Am Dienstag berichtete Verteidigungs-Staatssekretär Friedbert Pflüger (CDU) der Unionsfraktion über den Stand der Dinge. Eine Debatte gab es aus Zeitgründen nicht, erfuhr die RUNDSCHAU, aber Fraktionschef Volker Kauder sagte: "Das bedeutet ausdrücklich nicht, dass wir den Bericht zustimmend zur Kenntnis nehmen." Auch Kanzlerin Angela Merkel sah sich den Informationen zufolge bereits genötigt, die Gemüter in der Union zu beruhigen. "Die Brücke ist noch nicht überschritten", sagte sie.
"Kinshasa ist ein Pulverfass", meint der CDU-Abgeordnete Karl-Georg Wellmann und fürchtet in der kongolesischen Hauptstadt ein ähnliches Horrorszenario wie 1993 beim gescheiterten US-Einsatz in Mogadischu (Somalia). "Ich möchte nicht, dass tote deutsche Soldaten durch die Stadt geschleift werden."

Beruhigung durch EU-Truppe
Aber es gibt in der Union auch starke Befürworter wie den Afrika-Experten Hartwig Fischer. Die Menschen im Kongo seien des Krieges müde und setzten alle Hoffnung auf die Präsidentenwahl am 18. Juni. Laut Fischer geht es darum, vor und nach der Wahl politisch wichtige Orte in Kinshasa gegen Übergriffe abzusichern. Allein die Anwesenheit der EU-Truppe werde beruhigend wirken, meint Fischer. Da hat Wellmann erhebliche Zweifel. Er weist darauf hin, dass in der Nähe der Hauptstadt Truppen diverser Warlords stehen, zu denen auch Kindersoldaten gehören. "Sollen deutsche Soldaten auf diese Kindersoldaten schießen„", fragt Wellmann.
Doch der Zug rollt: Javier Solana, der EU-Außenbeauftragte, wurde von den europäischen Verteidigungsministern gebeten, weitere Vorklärungen im Kongo zu treffen. Kehrt er mit einem befriedigenden Ergebnis zurück, wird die EU noch im März eine Truppe zusammenstellen. Anfang April müsste der Bundestag dann entscheiden. "Wir sind enorm unter Zeitdruck", sagt Grünen-Sicherheitsexperte Winfried Nachtweih.

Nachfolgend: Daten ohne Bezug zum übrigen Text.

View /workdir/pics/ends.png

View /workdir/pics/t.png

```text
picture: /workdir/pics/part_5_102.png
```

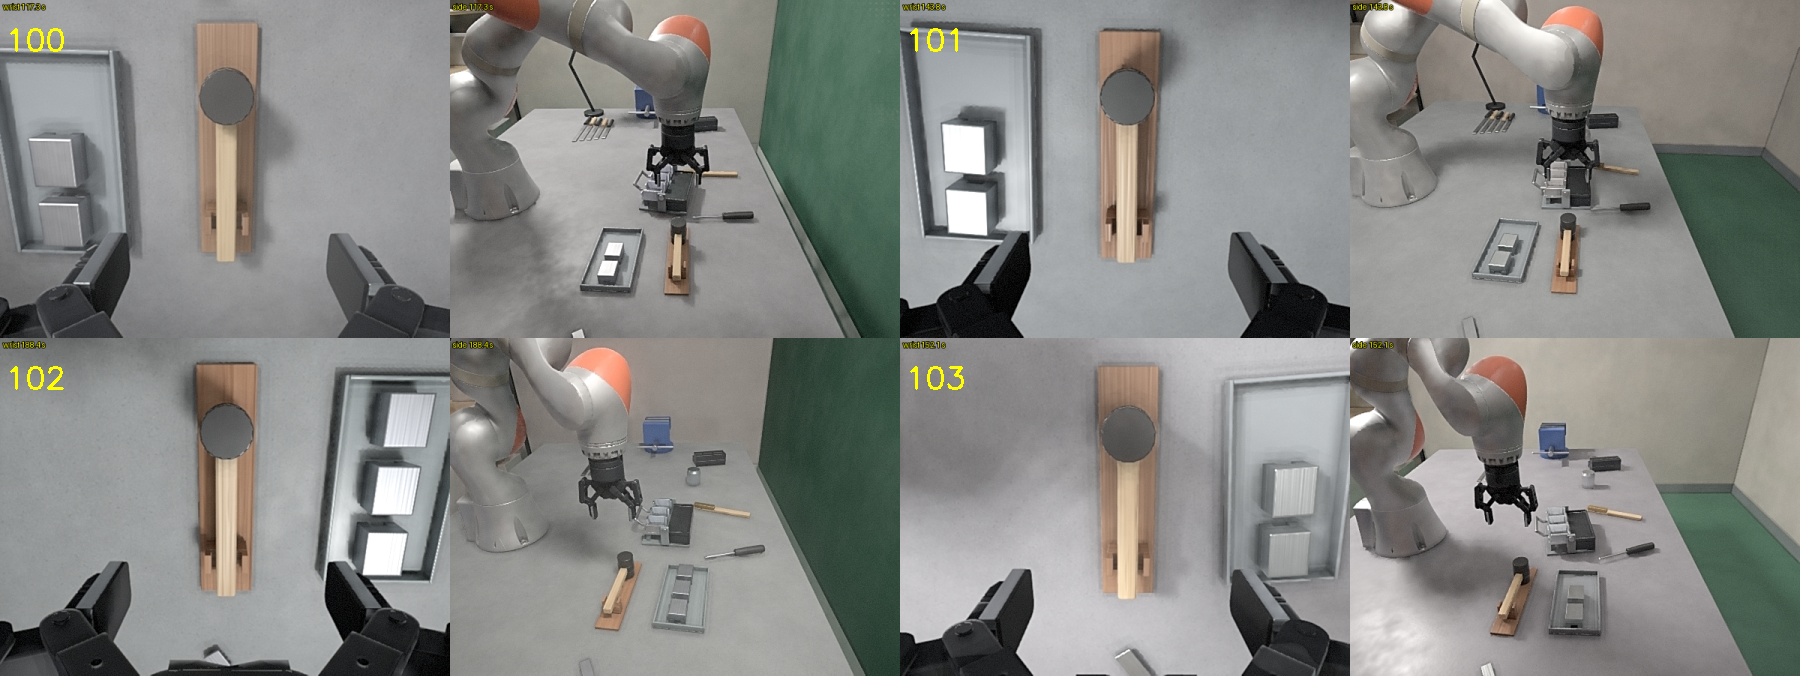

Kritische Fragen an Solana
Solana musste sich gestern in Brüssel kritischen Fragen der Mitglieder des Verteidigungsausschusses des Bundestages stellen, die dort zu Besuch waren. Seine Antworten lassen ein erstes Konzept erkennen. Rund 400 europäische Soldaten sollen im Einsatz sein und zwar nur in der Hauptstadt Kinshasa. Weitere 1000 werden in der benachbarten Republik Kongo jenseits des Kongo-Flusses und in Gabun als Reserve stationiert. Es soll eine multinationale reine EU-Truppe werden, mit starkem deutschen Anteil. Ein Drittel Franzosen, ein Drittel Deutsche, ein Drittel mehrere andere Staaten, diese Lösung hatte Merkel mit Frankreichs Präsidenten Jacques Chirac diskutiert. Möglicherweise soll die Truppe vom Einsatzführungsstab in Potsdam aus geführt werden. Der Einsatz wird auf drei bis vier Monate begrenzt, bis die neue Regierung gebildet ist.

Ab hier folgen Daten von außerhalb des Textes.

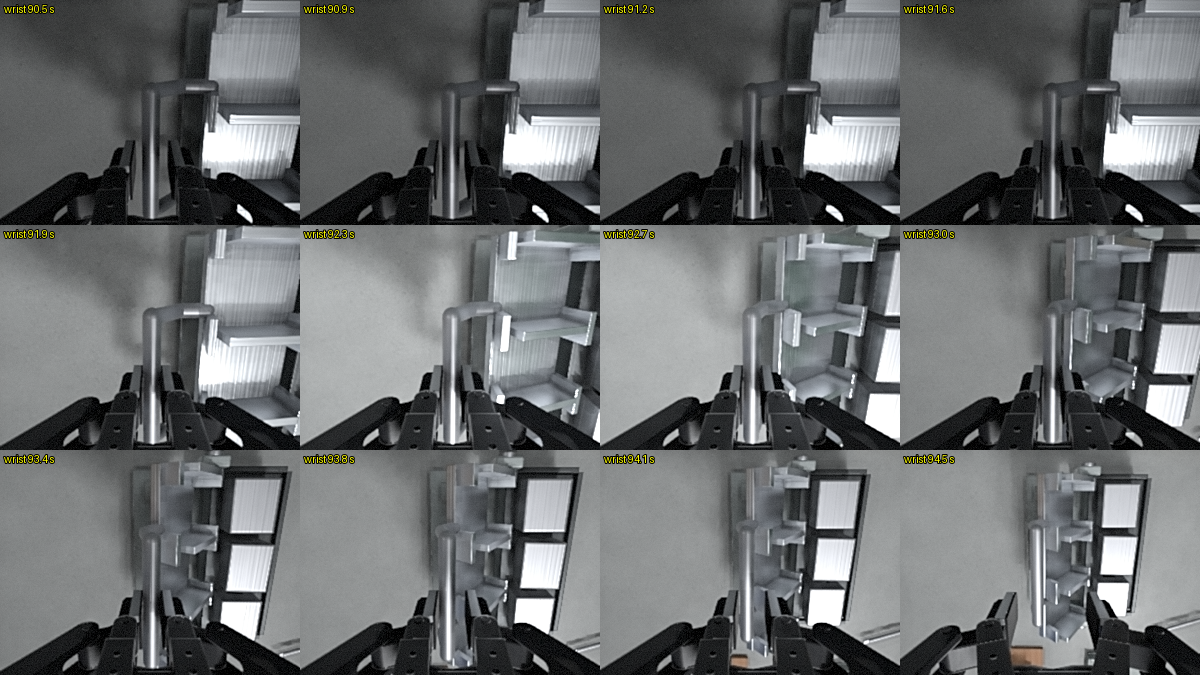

Die wichtigste Frage aber ist die nach dem Sinn. SPD-Vizefraktionschef Walter Kolbow etwa formuliert: "Was können ein paar hundert EU-Soldaten da wirklich ausrichten. Und was ist der Preis“" Kolbow setzt erst mal auf Information. Man brauche mehr Klarheit über die Situation, mehr Garantien der Regierung des amtierenden Präsidenten Joseph Kabila. Und man brauche ein UN-Mandat. Derzeit gibt es von den Vereinten Nationen nur eine Voranfrage.